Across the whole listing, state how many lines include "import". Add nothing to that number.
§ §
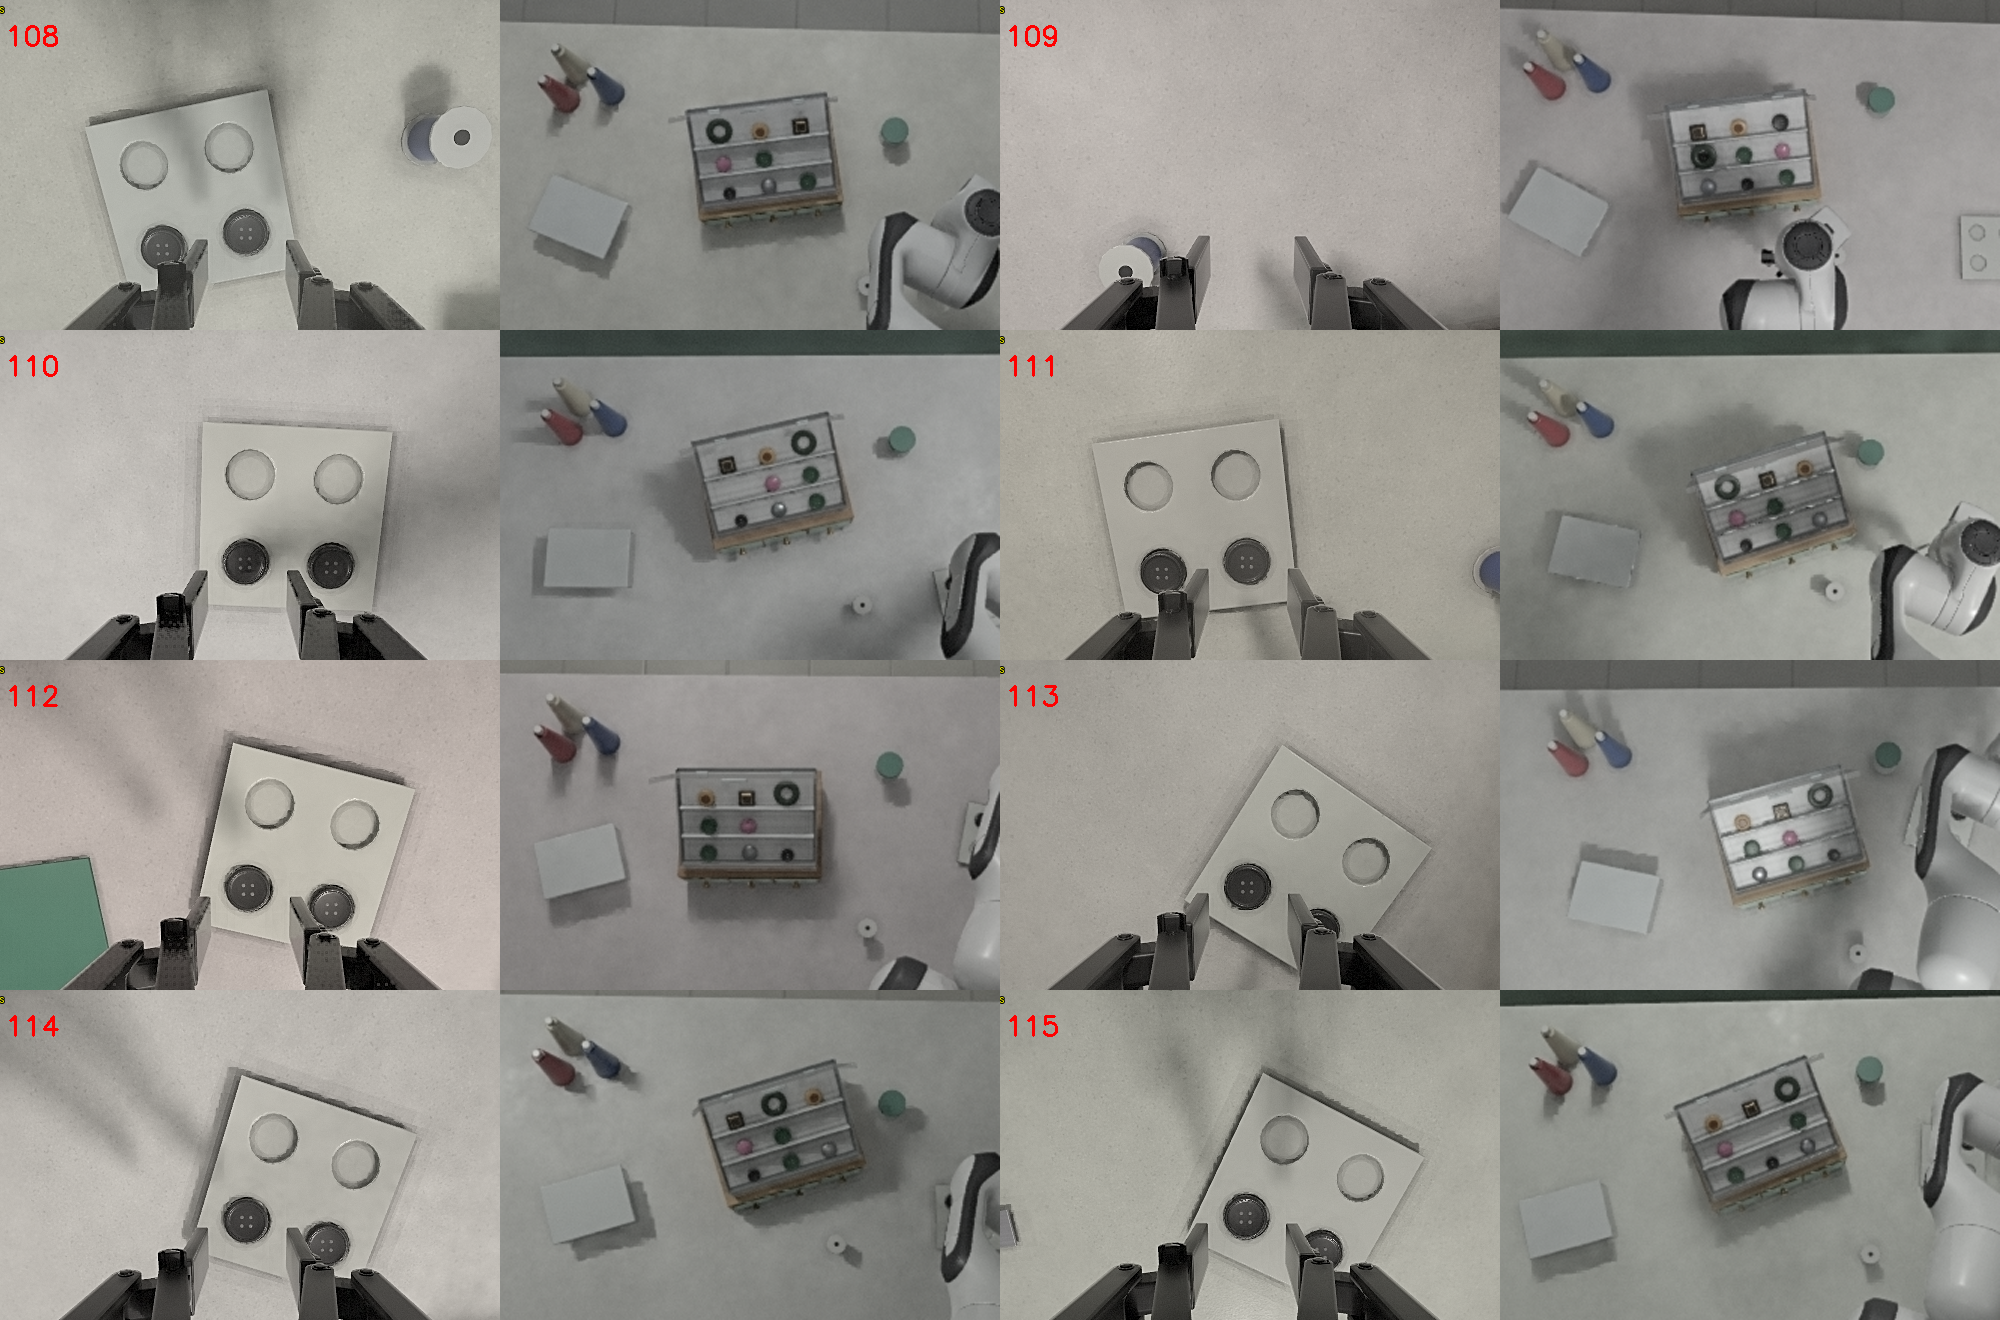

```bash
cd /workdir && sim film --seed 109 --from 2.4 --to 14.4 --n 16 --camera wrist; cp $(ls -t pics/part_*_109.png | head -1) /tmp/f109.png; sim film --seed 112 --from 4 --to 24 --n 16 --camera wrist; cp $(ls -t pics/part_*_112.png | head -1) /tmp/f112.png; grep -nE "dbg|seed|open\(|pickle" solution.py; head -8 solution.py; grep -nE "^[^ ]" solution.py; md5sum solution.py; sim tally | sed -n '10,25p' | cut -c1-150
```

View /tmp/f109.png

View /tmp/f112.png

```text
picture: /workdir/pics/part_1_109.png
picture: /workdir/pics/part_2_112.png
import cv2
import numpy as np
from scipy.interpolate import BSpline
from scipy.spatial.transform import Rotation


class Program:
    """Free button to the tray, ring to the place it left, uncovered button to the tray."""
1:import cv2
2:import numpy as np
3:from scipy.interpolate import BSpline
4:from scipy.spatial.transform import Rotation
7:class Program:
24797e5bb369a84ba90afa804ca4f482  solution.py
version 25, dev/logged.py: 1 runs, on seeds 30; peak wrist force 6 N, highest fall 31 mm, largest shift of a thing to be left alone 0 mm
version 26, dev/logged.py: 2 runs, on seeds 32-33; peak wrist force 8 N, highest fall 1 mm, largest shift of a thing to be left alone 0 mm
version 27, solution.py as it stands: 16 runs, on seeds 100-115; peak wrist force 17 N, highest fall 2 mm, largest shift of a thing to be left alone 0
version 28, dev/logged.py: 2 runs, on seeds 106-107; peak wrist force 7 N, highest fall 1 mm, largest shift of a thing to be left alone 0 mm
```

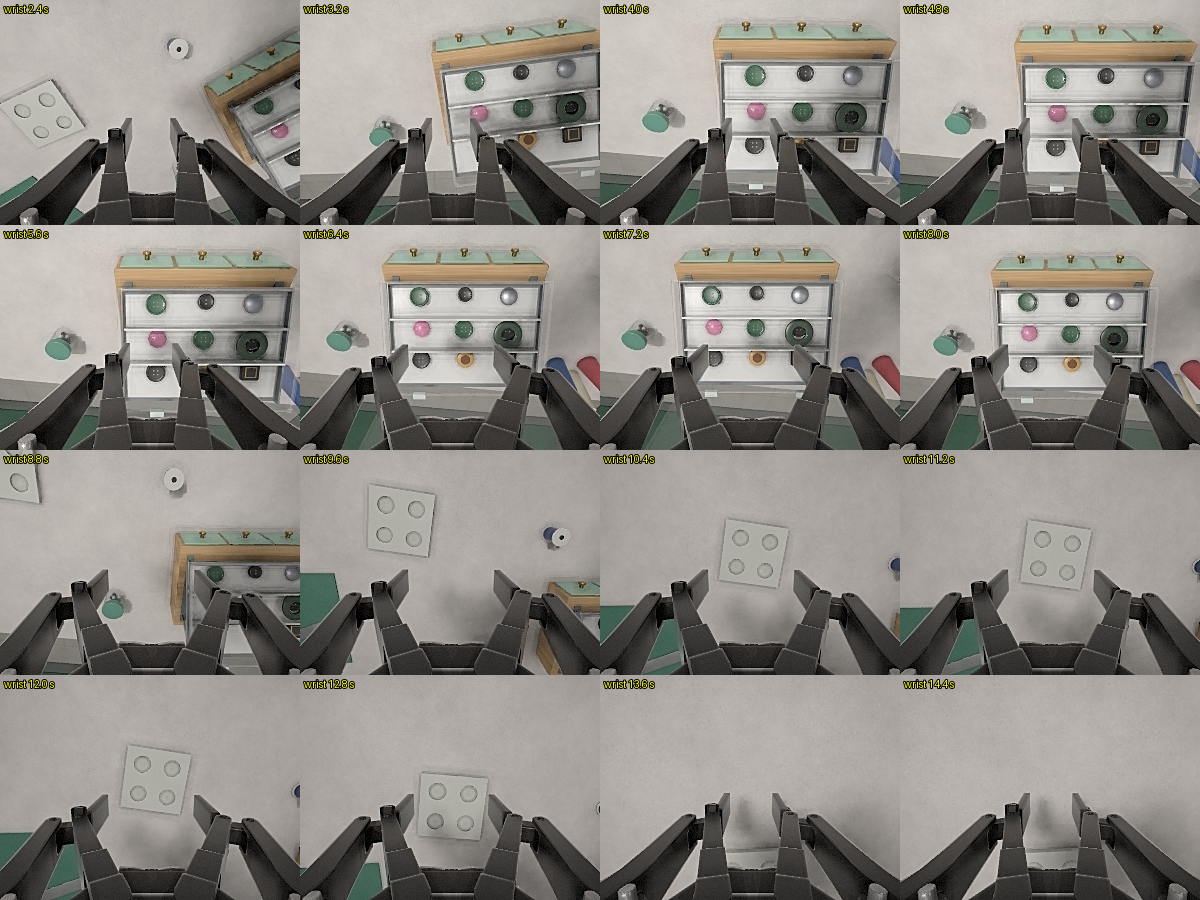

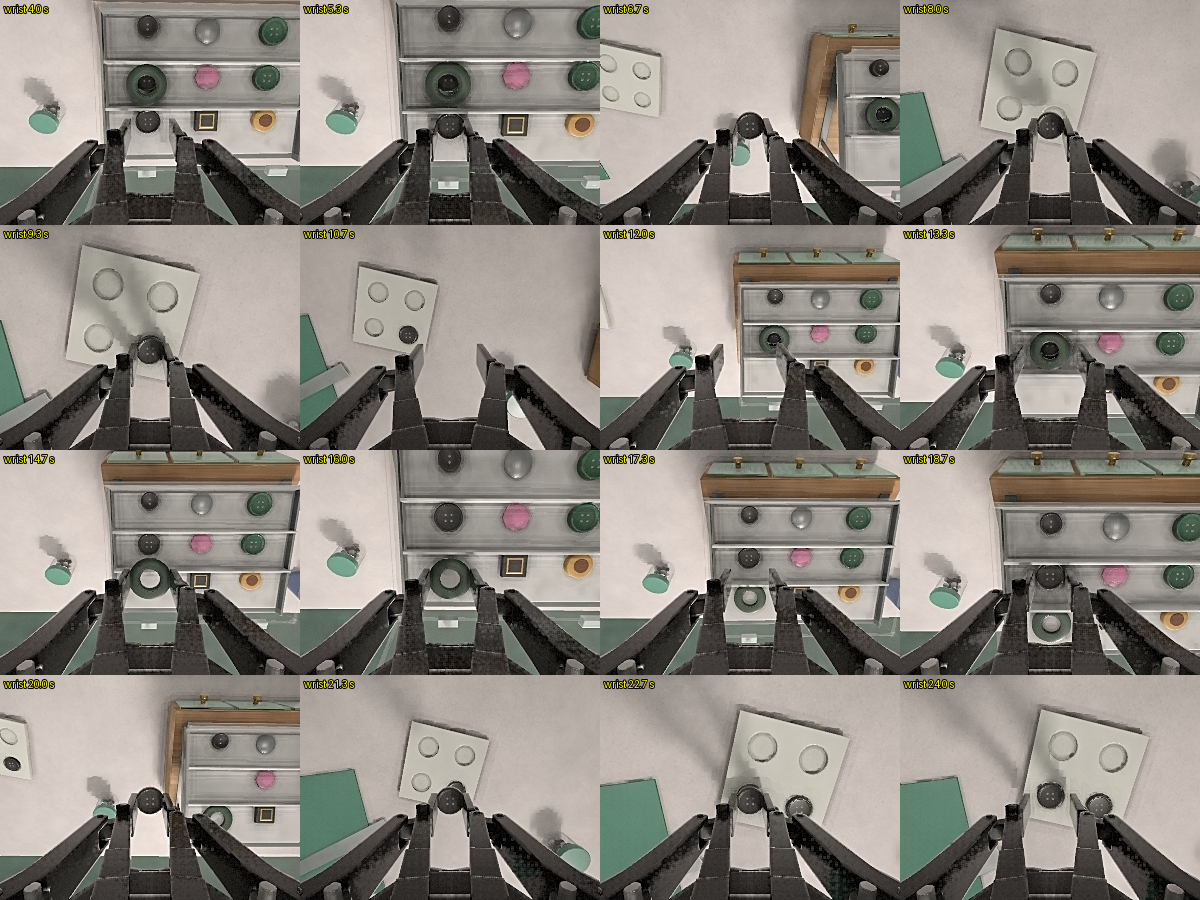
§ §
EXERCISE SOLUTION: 8